The epistatic interaction of alleles at the VRN-H1 and VRN-H2 loci determines vernalization sensitivity in barley. To validate the current molecular model for the two-locus epistasis, we crossed homozygous vernalization-insensitive plants harboring a predicted "winter type" allele at either VRN-H1 (Dicktoo) or VRN-H2 (Oregon Wolfe Barley Dominant), or at both VRN-H (Calicuchima-sib) loci and measured the flowering time of unvernalized F(2) progeny under long-day photoperiod.

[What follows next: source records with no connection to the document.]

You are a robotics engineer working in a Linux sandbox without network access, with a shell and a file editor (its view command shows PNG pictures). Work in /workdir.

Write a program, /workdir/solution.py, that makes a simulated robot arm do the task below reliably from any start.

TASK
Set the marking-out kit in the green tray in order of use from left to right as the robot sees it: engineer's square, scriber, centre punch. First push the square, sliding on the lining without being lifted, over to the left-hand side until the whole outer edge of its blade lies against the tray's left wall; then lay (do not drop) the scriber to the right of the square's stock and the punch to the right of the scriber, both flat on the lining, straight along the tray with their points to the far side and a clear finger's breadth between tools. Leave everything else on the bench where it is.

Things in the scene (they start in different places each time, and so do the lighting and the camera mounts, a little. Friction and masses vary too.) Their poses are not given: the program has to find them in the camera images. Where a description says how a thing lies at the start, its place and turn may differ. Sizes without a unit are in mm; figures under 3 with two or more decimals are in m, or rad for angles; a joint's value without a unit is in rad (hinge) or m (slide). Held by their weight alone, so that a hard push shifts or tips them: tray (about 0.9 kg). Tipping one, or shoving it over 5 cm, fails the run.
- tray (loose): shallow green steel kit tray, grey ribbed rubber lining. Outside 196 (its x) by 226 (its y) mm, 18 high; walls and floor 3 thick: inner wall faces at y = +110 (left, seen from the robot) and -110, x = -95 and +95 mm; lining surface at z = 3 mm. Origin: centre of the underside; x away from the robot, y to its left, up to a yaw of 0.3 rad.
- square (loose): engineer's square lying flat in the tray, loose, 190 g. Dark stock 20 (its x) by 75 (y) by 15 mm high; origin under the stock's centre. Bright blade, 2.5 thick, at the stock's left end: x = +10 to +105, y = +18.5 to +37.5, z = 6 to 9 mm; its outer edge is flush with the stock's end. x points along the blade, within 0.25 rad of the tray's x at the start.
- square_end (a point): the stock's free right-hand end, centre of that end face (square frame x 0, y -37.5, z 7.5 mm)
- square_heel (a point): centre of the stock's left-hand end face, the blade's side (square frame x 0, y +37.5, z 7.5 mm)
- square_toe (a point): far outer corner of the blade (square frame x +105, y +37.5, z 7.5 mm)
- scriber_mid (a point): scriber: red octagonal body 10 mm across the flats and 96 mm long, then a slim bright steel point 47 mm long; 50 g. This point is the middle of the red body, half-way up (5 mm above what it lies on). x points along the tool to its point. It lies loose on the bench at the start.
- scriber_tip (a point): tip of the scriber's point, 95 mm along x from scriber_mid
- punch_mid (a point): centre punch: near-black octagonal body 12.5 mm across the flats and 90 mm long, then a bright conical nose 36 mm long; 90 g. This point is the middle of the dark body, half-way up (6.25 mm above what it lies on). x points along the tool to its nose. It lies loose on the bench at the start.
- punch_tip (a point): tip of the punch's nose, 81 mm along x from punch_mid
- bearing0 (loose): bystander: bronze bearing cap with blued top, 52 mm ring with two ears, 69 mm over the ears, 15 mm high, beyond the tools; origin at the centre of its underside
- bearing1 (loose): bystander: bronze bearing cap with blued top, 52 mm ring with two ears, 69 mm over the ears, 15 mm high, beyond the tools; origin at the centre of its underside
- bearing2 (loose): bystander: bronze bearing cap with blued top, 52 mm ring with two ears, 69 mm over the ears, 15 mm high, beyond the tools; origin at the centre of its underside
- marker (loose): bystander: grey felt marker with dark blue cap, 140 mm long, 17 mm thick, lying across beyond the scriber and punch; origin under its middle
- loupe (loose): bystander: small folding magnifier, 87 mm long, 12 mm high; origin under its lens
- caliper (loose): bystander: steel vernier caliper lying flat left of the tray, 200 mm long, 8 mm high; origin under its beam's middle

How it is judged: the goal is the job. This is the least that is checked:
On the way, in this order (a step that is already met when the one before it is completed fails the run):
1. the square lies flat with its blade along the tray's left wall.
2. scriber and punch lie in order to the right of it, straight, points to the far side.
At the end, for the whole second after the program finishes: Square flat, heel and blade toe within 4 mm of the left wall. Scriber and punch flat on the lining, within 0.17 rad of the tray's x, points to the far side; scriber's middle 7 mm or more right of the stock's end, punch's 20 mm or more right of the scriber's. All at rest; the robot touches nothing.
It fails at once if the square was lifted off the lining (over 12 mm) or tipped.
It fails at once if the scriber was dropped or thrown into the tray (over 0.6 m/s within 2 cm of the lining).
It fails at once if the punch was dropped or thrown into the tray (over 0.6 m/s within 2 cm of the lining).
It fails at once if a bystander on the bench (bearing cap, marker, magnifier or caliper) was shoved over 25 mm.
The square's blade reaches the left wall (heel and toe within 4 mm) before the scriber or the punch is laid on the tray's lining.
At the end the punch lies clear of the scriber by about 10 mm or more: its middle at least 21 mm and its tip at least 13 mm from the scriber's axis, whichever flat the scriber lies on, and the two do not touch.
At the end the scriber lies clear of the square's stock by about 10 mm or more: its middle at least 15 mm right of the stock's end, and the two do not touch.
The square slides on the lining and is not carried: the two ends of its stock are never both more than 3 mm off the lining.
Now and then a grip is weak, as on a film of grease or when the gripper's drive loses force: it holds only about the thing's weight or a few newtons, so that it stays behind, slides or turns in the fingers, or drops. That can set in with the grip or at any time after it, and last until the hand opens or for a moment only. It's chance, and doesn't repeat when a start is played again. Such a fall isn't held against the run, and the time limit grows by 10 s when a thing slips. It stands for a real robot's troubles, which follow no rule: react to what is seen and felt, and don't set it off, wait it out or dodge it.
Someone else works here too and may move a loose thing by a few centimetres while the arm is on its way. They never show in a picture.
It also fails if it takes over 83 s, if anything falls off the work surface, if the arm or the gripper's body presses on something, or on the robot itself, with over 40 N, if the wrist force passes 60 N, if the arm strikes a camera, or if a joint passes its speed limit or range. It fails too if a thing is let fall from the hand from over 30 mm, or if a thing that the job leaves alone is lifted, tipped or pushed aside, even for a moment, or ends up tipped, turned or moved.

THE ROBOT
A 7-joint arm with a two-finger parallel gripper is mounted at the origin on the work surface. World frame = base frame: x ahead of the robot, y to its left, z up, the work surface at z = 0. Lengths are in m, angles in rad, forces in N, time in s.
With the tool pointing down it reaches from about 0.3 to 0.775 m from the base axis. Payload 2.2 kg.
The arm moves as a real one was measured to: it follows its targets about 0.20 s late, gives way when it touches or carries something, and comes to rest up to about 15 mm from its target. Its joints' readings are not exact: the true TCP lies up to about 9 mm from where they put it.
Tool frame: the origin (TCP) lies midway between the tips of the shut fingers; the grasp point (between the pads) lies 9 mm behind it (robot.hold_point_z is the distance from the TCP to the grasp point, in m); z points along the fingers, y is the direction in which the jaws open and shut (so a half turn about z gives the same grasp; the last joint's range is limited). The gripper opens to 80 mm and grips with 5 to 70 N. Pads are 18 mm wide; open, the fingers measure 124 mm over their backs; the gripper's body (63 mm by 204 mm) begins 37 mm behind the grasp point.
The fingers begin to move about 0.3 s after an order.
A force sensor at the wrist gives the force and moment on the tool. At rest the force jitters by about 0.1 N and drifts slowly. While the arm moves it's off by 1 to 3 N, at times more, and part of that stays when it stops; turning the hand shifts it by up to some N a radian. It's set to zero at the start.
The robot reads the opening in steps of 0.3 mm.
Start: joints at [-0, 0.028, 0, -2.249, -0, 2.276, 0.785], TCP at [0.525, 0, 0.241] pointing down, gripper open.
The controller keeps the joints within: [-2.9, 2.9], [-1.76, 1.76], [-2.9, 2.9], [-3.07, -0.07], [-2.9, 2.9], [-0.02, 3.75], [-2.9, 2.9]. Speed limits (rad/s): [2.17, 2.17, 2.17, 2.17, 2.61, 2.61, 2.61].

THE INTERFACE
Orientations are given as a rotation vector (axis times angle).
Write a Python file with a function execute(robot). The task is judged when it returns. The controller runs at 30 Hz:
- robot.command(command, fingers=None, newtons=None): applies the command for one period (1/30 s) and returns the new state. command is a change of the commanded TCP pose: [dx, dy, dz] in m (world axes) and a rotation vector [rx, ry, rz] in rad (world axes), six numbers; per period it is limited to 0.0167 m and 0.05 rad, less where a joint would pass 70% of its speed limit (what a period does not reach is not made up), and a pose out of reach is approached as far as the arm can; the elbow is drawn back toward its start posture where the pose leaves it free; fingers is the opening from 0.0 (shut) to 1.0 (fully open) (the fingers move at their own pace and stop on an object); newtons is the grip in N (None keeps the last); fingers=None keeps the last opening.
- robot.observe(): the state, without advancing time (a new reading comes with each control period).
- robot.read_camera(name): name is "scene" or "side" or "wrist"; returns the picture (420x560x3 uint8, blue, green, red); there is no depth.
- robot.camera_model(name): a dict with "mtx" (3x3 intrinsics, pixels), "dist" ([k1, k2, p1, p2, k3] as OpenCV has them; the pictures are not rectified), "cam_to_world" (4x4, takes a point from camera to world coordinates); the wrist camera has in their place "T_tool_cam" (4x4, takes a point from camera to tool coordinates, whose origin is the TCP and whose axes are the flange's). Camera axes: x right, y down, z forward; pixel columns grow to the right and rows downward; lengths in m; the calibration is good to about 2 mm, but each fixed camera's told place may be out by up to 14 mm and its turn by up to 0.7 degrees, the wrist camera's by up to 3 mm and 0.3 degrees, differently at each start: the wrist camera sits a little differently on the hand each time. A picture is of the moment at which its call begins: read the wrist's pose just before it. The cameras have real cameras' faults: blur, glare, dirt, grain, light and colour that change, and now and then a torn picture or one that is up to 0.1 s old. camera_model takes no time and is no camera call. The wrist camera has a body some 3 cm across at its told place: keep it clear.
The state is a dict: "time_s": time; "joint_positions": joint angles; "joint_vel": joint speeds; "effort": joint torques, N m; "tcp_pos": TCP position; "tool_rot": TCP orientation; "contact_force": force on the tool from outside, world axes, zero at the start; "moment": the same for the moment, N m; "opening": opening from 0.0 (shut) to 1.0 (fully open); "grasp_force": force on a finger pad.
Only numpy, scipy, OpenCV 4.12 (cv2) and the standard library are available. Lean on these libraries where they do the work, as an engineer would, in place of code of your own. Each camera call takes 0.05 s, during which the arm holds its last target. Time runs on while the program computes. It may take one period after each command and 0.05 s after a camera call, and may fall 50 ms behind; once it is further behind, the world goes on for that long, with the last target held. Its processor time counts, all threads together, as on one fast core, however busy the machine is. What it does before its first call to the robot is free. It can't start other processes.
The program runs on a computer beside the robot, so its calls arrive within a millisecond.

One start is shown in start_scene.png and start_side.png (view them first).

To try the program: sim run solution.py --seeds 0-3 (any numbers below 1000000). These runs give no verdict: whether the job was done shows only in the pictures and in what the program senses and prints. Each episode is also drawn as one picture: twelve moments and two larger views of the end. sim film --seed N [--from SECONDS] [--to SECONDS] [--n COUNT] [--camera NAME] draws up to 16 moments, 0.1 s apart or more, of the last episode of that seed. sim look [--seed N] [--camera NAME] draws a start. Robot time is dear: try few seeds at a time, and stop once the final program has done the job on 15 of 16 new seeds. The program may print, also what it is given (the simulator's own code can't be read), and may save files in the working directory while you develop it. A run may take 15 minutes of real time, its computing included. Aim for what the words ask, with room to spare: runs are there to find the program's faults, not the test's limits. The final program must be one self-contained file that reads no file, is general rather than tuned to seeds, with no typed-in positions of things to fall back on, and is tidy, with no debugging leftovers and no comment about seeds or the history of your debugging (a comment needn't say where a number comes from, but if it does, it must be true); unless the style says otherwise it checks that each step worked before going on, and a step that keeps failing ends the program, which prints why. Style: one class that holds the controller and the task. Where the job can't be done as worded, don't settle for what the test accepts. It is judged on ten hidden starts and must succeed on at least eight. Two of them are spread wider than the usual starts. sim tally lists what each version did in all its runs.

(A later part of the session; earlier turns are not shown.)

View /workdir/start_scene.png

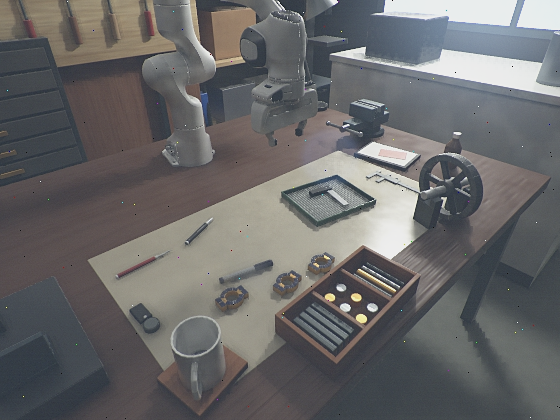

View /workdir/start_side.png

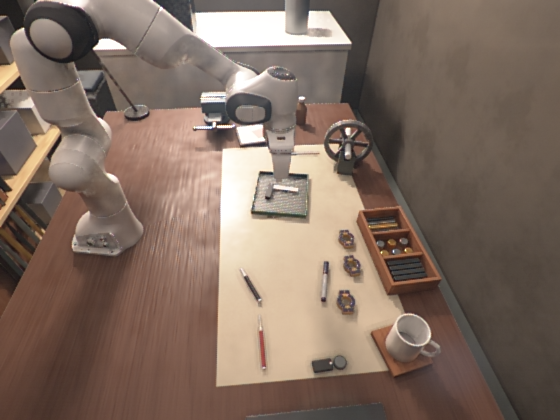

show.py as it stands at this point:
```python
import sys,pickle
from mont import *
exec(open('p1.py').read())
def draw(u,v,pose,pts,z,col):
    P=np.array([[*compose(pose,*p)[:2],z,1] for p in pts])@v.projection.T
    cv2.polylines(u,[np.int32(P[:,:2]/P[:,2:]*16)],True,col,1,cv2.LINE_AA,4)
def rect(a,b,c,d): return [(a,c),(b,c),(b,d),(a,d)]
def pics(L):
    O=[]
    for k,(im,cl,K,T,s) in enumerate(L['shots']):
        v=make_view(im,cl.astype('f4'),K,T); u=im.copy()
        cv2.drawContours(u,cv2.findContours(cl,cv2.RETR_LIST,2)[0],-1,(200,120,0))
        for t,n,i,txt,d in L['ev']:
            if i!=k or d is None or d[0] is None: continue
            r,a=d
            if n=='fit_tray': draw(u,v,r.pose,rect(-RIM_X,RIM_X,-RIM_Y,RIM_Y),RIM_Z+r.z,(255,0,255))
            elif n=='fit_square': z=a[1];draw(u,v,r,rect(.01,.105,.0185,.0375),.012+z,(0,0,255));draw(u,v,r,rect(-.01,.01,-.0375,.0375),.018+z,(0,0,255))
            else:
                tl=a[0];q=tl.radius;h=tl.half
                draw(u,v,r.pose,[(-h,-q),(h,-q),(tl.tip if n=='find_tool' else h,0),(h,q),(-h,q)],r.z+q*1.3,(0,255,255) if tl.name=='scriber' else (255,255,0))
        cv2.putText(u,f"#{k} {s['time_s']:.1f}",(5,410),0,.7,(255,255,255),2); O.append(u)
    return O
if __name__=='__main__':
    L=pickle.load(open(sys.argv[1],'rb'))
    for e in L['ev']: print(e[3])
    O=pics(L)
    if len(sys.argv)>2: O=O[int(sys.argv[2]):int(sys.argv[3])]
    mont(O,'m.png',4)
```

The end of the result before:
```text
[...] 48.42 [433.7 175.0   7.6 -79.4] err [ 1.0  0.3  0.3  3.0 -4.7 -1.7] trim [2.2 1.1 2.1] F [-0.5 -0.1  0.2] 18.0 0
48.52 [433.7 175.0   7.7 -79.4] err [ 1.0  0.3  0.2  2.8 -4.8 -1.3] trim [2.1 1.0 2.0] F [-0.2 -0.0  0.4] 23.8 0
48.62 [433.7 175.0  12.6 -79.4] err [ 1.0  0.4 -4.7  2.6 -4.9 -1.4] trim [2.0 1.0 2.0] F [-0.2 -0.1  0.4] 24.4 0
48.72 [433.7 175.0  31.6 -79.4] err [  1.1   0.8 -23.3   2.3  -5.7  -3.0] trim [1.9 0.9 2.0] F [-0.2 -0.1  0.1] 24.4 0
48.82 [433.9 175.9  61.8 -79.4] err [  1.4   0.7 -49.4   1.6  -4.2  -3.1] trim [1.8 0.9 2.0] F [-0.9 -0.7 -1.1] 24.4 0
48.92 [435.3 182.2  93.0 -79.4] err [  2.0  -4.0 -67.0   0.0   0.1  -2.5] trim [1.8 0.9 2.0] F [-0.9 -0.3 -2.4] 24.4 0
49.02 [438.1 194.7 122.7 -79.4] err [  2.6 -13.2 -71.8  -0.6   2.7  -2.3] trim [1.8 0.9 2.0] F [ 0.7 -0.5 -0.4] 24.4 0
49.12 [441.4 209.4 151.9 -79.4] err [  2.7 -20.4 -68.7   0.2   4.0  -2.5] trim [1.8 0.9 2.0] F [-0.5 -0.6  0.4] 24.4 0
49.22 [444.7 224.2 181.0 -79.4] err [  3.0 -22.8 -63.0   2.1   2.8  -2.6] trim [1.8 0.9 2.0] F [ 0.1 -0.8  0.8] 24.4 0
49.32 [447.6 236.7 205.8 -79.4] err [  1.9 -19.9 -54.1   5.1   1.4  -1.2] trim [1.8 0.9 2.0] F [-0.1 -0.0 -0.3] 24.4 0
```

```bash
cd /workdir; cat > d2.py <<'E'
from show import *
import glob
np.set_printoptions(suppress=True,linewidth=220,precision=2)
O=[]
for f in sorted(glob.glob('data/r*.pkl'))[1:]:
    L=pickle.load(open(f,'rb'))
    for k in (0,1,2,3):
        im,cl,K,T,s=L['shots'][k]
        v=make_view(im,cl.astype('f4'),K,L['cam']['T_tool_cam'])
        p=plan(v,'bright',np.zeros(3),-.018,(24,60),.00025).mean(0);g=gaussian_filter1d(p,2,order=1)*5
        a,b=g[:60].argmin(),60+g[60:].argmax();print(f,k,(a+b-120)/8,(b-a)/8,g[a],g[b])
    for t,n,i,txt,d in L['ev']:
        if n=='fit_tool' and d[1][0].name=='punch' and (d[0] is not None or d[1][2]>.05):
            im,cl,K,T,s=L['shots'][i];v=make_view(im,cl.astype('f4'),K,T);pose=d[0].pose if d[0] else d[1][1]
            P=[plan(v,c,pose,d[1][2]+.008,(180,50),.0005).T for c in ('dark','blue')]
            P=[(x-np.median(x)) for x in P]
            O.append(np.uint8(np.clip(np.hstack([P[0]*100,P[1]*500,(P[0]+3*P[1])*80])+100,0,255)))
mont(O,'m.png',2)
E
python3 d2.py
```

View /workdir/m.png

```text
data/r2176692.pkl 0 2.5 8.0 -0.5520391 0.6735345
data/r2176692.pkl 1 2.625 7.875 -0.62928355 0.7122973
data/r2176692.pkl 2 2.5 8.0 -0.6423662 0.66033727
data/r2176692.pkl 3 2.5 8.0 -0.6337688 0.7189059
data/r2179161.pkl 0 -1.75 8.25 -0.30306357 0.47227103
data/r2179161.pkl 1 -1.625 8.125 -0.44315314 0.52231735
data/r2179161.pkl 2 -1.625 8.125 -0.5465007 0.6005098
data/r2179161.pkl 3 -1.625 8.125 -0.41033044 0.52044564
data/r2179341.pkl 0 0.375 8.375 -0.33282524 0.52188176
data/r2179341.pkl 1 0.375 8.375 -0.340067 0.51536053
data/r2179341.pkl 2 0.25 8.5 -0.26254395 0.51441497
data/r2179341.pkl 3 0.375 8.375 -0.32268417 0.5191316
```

We assessed whether the spring growth habit of Calicuchima-sib is an exception to the two-locus epistatic model or contains novel "spring" alleles at VRN-H1 (HvBM5A) and/or VRN-H2 (ZCCT-H) by determining allele sequence variants at these loci and their effects relative to growth habit. We found that (a) progeny with predicted "winter type" alleles at both VRN-H1 and VRN-H2 alleles exhibited an extremely delayed flowering (i.e. vernalization-sensitive) phenotype in two out of the three F(2) populations, (b) sequence flanking the vernalization critical region of HvBM5A intron 1 likely influences degree of vernalization sensitivity, (c) a winter habit is retained when ZCCT-Ha has been deleted, and (d) the ZCCT-H genes have higher levels of allelic polymorphism than other winterhardiness regulatory genes. Our results validate the model explaining the epistatic interaction of VRN-H2 and VRN-H1 under long-day conditions, demonstrate recovery of vernalization-sensitive progeny from crosses of vernalization-insensitive genotypes, show that intron length variation in VRN-H1 may account for a continuum of vernalization sensitivity, and provide molecular markers that are accurate predictors of "winter vs spring type" alleles at the VRN-H loci.